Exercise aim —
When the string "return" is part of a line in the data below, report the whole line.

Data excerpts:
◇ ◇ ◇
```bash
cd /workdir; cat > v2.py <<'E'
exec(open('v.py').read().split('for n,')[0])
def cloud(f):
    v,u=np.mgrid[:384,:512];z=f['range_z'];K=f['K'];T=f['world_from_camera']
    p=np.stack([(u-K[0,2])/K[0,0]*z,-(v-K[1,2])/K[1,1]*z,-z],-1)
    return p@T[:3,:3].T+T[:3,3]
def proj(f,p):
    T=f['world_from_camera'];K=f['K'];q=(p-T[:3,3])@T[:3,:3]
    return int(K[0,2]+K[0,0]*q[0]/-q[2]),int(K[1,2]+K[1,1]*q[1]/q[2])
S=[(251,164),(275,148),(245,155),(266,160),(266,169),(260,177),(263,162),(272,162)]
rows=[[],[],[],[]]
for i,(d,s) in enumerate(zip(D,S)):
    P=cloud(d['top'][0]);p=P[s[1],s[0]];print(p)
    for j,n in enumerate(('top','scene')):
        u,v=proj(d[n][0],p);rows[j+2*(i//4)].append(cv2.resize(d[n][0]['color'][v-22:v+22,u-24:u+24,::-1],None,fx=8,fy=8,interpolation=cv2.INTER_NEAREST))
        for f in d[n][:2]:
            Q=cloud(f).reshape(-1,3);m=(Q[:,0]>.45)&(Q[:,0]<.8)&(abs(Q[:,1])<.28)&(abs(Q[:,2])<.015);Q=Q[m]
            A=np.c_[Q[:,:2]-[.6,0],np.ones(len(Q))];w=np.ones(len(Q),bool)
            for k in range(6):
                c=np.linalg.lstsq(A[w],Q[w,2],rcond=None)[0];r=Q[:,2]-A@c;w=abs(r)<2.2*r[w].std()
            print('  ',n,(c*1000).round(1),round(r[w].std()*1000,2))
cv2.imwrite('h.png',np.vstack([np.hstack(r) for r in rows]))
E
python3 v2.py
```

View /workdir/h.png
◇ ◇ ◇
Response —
    return p@T[:3,:3].T+T[:3,3]
    return int(K[0,2]+K[0,0]*q[0]/-q[2]),int(K[1,2]+K[1,1]*q[1]/q[2])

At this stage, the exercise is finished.